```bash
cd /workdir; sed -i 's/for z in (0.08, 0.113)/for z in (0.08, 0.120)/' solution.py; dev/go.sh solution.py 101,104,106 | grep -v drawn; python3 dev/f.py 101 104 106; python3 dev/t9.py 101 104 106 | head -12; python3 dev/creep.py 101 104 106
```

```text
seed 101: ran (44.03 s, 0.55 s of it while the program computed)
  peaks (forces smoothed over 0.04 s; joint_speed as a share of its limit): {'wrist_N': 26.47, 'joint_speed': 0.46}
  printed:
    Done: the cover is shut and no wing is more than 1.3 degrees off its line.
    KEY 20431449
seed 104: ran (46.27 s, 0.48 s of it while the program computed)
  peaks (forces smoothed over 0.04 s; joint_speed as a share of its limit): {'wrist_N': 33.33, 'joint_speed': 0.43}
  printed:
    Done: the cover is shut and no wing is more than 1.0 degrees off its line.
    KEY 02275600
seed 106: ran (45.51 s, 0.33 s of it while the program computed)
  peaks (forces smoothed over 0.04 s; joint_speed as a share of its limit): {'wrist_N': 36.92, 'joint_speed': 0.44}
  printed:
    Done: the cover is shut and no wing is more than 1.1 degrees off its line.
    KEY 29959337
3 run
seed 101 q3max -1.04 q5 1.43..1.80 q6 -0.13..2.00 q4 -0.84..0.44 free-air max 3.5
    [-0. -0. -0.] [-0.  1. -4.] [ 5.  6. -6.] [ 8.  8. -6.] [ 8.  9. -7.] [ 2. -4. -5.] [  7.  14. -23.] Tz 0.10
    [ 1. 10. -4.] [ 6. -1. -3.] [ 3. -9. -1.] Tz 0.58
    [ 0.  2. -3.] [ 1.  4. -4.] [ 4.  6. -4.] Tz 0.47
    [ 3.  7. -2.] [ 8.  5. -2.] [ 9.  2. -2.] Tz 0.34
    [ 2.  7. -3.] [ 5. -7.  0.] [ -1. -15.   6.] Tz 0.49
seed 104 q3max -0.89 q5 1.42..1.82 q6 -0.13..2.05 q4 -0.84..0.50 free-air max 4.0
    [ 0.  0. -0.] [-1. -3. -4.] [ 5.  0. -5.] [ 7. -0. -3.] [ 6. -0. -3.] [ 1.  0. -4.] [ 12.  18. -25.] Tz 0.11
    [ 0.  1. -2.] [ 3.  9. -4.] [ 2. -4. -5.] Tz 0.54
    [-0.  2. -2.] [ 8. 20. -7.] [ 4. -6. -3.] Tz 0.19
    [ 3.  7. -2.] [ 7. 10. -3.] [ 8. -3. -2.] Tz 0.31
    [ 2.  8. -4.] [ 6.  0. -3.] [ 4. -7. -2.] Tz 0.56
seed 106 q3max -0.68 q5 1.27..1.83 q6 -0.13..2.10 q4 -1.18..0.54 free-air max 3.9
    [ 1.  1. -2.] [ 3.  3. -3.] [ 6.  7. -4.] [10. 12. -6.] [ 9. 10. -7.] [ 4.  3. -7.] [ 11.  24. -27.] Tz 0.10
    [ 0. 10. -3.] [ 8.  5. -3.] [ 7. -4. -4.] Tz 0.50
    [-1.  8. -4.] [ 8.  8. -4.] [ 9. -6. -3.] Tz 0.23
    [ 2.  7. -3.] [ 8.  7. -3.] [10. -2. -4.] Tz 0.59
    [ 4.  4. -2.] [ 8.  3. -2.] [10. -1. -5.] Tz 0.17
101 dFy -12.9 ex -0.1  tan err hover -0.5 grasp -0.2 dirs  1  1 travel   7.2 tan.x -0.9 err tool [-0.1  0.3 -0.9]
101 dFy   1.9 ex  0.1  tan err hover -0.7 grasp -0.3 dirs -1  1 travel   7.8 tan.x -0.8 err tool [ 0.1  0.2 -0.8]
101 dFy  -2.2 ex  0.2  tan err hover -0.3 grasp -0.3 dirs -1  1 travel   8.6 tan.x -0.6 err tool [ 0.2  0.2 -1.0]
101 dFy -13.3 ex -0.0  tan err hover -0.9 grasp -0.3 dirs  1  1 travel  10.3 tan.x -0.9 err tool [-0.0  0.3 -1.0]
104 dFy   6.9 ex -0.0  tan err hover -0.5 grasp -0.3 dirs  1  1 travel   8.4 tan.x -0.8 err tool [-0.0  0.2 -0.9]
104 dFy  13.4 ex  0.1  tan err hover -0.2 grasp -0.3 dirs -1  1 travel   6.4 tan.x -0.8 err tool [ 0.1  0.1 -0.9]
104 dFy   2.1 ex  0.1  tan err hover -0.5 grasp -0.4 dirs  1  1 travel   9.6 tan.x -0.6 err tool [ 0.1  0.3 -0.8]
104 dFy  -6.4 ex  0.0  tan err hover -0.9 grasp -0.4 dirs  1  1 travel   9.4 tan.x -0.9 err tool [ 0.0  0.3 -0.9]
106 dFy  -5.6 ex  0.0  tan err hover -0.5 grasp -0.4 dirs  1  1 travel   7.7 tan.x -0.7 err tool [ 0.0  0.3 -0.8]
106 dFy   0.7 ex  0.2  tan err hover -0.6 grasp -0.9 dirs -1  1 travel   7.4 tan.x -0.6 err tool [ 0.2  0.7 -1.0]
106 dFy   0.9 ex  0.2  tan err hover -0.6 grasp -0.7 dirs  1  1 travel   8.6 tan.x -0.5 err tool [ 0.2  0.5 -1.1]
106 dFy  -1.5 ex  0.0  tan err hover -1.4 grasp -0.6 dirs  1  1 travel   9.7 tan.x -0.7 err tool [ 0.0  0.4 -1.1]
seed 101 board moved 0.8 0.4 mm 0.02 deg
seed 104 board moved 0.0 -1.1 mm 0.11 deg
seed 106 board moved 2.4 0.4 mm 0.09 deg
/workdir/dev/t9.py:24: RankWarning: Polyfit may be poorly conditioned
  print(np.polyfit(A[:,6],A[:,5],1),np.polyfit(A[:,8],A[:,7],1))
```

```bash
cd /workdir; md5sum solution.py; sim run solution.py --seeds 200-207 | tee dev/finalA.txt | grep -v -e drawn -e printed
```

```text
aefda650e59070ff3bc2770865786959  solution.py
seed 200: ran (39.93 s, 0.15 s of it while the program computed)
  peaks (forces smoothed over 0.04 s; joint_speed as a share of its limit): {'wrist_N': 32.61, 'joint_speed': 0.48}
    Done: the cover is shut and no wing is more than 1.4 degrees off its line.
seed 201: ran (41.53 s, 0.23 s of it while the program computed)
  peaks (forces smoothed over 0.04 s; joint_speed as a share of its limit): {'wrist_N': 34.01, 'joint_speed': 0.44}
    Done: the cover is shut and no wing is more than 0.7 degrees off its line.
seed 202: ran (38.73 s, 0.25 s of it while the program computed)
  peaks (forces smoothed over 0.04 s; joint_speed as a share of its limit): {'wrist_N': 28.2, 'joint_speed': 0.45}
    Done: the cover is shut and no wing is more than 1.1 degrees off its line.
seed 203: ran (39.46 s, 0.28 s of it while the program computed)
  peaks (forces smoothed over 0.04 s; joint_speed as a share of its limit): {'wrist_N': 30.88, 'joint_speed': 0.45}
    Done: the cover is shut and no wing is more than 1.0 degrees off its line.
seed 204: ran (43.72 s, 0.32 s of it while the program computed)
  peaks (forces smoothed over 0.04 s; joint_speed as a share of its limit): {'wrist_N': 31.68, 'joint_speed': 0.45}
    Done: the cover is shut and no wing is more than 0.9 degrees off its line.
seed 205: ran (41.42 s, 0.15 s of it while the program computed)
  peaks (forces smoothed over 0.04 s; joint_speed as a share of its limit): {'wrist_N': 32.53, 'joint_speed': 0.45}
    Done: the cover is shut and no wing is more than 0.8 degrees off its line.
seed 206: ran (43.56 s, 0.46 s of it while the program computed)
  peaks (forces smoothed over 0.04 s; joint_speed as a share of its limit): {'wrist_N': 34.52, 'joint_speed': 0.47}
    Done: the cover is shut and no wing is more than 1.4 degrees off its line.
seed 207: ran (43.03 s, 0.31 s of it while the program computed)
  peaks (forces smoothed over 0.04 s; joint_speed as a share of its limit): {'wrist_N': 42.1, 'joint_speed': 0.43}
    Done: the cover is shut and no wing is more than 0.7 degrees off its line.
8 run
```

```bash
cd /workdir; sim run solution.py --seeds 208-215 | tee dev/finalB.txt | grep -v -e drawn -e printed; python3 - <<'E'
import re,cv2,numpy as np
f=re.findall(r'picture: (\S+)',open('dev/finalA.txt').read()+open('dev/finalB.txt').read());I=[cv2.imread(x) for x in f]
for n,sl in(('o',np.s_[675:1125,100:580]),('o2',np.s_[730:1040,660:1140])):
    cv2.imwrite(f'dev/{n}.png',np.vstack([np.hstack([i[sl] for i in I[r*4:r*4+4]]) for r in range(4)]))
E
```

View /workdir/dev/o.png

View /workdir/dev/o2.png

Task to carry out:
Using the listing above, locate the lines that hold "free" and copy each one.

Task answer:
seed 101 q3max -1.04 q5 1.43..1.80 q6 -0.13..2.00 q4 -0.84..0.44 free-air max 3.5
seed 104 q3max -0.89 q5 1.42..1.82 q6 -0.13..2.05 q4 -0.84..0.50 free-air max 4.0
seed 106 q3max -0.68 q5 1.27..1.83 q6 -0.13..2.10 q4 -1.18..0.54 free-air max 3.9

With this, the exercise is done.